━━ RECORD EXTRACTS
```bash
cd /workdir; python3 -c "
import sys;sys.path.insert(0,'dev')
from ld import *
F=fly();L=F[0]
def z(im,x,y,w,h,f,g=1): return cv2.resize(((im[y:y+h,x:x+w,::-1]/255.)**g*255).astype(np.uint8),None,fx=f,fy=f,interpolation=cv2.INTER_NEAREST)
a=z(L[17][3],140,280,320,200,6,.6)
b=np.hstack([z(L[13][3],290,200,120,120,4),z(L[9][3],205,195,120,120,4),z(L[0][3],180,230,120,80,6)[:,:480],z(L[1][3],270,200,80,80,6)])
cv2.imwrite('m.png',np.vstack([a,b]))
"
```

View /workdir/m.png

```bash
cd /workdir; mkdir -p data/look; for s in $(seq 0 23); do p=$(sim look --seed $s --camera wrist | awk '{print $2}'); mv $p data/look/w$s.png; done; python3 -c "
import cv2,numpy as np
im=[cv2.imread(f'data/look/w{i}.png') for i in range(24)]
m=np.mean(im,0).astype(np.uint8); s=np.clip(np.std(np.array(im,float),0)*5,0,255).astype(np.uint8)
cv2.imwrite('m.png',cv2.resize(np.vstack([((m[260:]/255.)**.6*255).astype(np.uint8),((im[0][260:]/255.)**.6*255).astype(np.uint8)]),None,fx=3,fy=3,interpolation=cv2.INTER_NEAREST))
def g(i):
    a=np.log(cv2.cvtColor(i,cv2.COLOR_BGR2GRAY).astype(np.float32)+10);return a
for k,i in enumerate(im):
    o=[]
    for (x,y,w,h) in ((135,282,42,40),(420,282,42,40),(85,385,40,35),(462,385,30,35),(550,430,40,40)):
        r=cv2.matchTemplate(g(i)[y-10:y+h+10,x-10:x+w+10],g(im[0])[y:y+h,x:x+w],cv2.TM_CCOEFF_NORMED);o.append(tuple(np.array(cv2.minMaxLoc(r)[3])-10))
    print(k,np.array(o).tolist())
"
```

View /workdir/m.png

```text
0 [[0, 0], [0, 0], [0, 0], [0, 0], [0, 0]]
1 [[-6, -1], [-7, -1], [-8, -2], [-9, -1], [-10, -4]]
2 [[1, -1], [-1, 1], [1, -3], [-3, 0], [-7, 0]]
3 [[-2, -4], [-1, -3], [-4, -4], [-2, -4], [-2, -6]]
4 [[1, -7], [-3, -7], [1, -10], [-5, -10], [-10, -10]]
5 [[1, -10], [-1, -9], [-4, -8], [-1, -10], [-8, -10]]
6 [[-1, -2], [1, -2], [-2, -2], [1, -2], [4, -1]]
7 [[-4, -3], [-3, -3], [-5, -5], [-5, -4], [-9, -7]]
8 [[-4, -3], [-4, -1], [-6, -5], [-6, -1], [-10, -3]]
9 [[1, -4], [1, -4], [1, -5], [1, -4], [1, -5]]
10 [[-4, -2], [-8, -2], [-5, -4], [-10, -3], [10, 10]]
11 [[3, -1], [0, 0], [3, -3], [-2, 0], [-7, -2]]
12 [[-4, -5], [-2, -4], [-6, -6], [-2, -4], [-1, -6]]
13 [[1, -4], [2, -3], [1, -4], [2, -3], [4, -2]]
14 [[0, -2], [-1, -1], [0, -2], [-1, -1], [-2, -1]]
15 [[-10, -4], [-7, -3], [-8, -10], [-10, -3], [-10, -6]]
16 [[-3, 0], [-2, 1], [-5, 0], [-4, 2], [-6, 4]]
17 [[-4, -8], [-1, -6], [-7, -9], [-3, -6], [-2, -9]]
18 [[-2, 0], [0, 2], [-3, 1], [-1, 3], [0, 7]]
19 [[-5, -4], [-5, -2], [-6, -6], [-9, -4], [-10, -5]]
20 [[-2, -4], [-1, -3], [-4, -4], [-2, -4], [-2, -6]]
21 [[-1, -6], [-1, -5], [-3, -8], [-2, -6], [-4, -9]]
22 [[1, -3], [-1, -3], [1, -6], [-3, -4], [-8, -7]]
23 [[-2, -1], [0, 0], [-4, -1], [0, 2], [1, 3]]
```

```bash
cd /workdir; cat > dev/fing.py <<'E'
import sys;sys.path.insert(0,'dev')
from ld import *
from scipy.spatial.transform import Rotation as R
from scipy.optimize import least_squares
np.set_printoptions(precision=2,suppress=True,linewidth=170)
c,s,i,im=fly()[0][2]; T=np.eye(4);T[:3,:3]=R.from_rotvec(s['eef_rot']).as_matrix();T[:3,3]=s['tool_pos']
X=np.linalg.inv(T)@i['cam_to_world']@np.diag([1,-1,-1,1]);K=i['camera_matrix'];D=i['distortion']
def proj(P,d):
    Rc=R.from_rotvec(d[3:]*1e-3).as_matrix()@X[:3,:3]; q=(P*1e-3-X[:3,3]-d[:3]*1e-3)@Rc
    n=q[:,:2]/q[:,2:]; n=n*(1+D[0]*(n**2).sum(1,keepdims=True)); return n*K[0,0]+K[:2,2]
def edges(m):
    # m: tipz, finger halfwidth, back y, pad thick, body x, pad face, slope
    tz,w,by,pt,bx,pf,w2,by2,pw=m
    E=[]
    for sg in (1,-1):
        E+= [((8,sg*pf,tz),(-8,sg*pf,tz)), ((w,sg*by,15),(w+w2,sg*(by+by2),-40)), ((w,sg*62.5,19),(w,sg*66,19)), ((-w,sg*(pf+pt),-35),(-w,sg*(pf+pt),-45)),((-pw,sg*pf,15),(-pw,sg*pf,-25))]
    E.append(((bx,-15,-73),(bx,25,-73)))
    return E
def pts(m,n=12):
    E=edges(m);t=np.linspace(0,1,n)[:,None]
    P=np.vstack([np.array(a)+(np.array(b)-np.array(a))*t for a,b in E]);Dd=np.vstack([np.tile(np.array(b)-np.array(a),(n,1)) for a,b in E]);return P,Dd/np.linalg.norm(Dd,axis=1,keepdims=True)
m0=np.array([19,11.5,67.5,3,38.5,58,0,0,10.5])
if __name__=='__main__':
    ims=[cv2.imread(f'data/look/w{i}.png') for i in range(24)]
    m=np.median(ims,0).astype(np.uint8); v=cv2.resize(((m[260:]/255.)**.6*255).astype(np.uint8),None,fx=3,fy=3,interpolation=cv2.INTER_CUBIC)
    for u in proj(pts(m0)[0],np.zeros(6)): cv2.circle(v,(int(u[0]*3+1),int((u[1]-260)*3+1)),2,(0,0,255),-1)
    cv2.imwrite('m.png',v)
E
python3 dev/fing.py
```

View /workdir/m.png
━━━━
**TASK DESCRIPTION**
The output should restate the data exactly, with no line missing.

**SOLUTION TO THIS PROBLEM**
```bash
cd /workdir; python3 -c "
import sys;sys.path.insert(0,'dev')
from ld import *
F=fly();L=F[0]
def z(im,x,y,w,h,f,g=1): return cv2.resize(((im[y:y+h,x:x+w,::-1]/255.)**g*255).astype(np.uint8),None,fx=f,fy=f,interpolation=cv2.INTER_NEAREST)
a=z(L[17][3],140,280,320,200,6,.6)
b=np.hstack([z(L[13][3],290,200,120,120,4),z(L[9][3],205,195,120,120,4),z(L[0][3],180,230,120,80,6)[:,:480],z(L[1][3],270,200,80,80,6)])
cv2.imwrite('m.png',np.vstack([a,b]))
"
```

View /workdir/m.png

```bash
cd /workdir; mkdir -p data/look; for s in $(seq 0 23); do p=$(sim look --seed $s --camera wrist | awk '{print $2}'); mv $p data/look/w$s.png; done; python3 -c "
import cv2,numpy as np
im=[cv2.imread(f'data/look/w{i}.png') for i in range(24)]
m=np.mean(im,0).astype(np.uint8); s=np.clip(np.std(np.array(im,float),0)*5,0,255).astype(np.uint8)
cv2.imwrite('m.png',cv2.resize(np.vstack([((m[260:]/255.)**.6*255).astype(np.uint8),((im[0][260:]/255.)**.6*255).astype(np.uint8)]),None,fx=3,fy=3,interpolation=cv2.INTER_NEAREST))
def g(i):
    a=np.log(cv2.cvtColor(i,cv2.COLOR_BGR2GRAY).astype(np.float32)+10);return a
for k,i in enumerate(im):
    o=[]
    for (x,y,w,h) in ((135,282,42,40),(420,282,42,40),(85,385,40,35),(462,385,30,35),(550,430,40,40)):
        r=cv2.matchTemplate(g(i)[y-10:y+h+10,x-10:x+w+10],g(im[0])[y:y+h,x:x+w],cv2.TM_CCOEFF_NORMED);o.append(tuple(np.array(cv2.minMaxLoc(r)[3])-10))
    print(k,np.array(o).tolist())
"
```

View /workdir/m.png

```text
0 [[0, 0], [0, 0], [0, 0], [0, 0], [0, 0]]
1 [[-6, -1], [-7, -1], [-8, -2], [-9, -1], [-10, -4]]
2 [[1, -1], [-1, 1], [1, -3], [-3, 0], [-7, 0]]
3 [[-2, -4], [-1, -3], [-4, -4], [-2, -4], [-2, -6]]
4 [[1, -7], [-3, -7], [1, -10], [-5, -10], [-10, -10]]
5 [[1, -10], [-1, -9], [-4, -8], [-1, -10], [-8, -10]]
6 [[-1, -2], [1, -2], [-2, -2], [1, -2], [4, -1]]
7 [[-4, -3], [-3, -3], [-5, -5], [-5, -4], [-9, -7]]
8 [[-4, -3], [-4, -1], [-6, -5], [-6, -1], [-10, -3]]
9 [[1, -4], [1, -4], [1, -5], [1, -4], [1, -5]]
10 [[-4, -2], [-8, -2], [-5, -4], [-10, -3], [10, 10]]
11 [[3, -1], [0, 0], [3, -3], [-2, 0], [-7, -2]]
12 [[-4, -5], [-2, -4], [-6, -6], [-2, -4], [-1, -6]]
13 [[1, -4], [2, -3], [1, -4], [2, -3], [4, -2]]
14 [[0, -2], [-1, -1], [0, -2], [-1, -1], [-2, -1]]
15 [[-10, -4], [-7, -3], [-8, -10], [-10, -3], [-10, -6]]
16 [[-3, 0], [-2, 1], [-5, 0], [-4, 2], [-6, 4]]
17 [[-4, -8], [-1, -6], [-7, -9], [-3, -6], [-2, -9]]
18 [[-2, 0], [0, 2], [-3, 1], [-1, 3], [0, 7]]
19 [[-5, -4], [-5, -2], [-6, -6], [-9, -4], [-10, -5]]
20 [[-2, -4], [-1, -3], [-4, -4], [-2, -4], [-2, -6]]
21 [[-1, -6], [-1, -5], [-3, -8], [-2, -6], [-4, -9]]
22 [[1, -3], [-1, -3], [1, -6], [-3, -4], [-8, -7]]
23 [[-2, -1], [0, 0], [-4, -1], [0, 2], [1, 3]]
```

```bash
cd /workdir; cat > dev/fing.py <<'E'
import sys;sys.path.insert(0,'dev')
from ld import *
from scipy.spatial.transform import Rotation as R
from scipy.optimize import least_squares
np.set_printoptions(precision=2,suppress=True,linewidth=170)
c,s,i,im=fly()[0][2]; T=np.eye(4);T[:3,:3]=R.from_rotvec(s['eef_rot']).as_matrix();T[:3,3]=s['tool_pos']
X=np.linalg.inv(T)@i['cam_to_world']@np.diag([1,-1,-1,1]);K=i['camera_matrix'];D=i['distortion']
def proj(P,d):
    Rc=R.from_rotvec(d[3:]*1e-3).as_matrix()@X[:3,:3]; q=(P*1e-3-X[:3,3]-d[:3]*1e-3)@Rc
    n=q[:,:2]/q[:,2:]; n=n*(1+D[0]*(n**2).sum(1,keepdims=True)); return n*K[0,0]+K[:2,2]
def edges(m):
    # m: tipz, finger halfwidth, back y, pad thick, body x, pad face, slope
    tz,w,by,pt,bx,pf,w2,by2,pw=m
    E=[]
    for sg in (1,-1):
        E+= [((8,sg*pf,tz),(-8,sg*pf,tz)), ((w,sg*by,15),(w+w2,sg*(by+by2),-40)), ((w,sg*62.5,19),(w,sg*66,19)), ((-w,sg*(pf+pt),-35),(-w,sg*(pf+pt),-45)),((-pw,sg*pf,15),(-pw,sg*pf,-25))]
    E.append(((bx,-15,-73),(bx,25,-73)))
    return E
def pts(m,n=12):
    E=edges(m);t=np.linspace(0,1,n)[:,None]
    P=np.vstack([np.array(a)+(np.array(b)-np.array(a))*t for a,b in E]);Dd=np.vstack([np.tile(np.array(b)-np.array(a),(n,1)) for a,b in E]);return P,Dd/np.linalg.norm(Dd,axis=1,keepdims=True)
m0=np.array([19,11.5,67.5,3,38.5,58,0,0,10.5])
if __name__=='__main__':
    ims=[cv2.imread(f'data/look/w{i}.png') for i in range(24)]
    m=np.median(ims,0).astype(np.uint8); v=cv2.resize(((m[260:]/255.)**.6*255).astype(np.uint8),None,fx=3,fy=3,interpolation=cv2.INTER_CUBIC)
    for u in proj(pts(m0)[0],np.zeros(6)): cv2.circle(v,(int(u[0]*3+1),int((u[1]-260)*3+1)),2,(0,0,255),-1)
    cv2.imwrite('m.png',v)
E
python3 dev/fing.py
```

View /workdir/m.png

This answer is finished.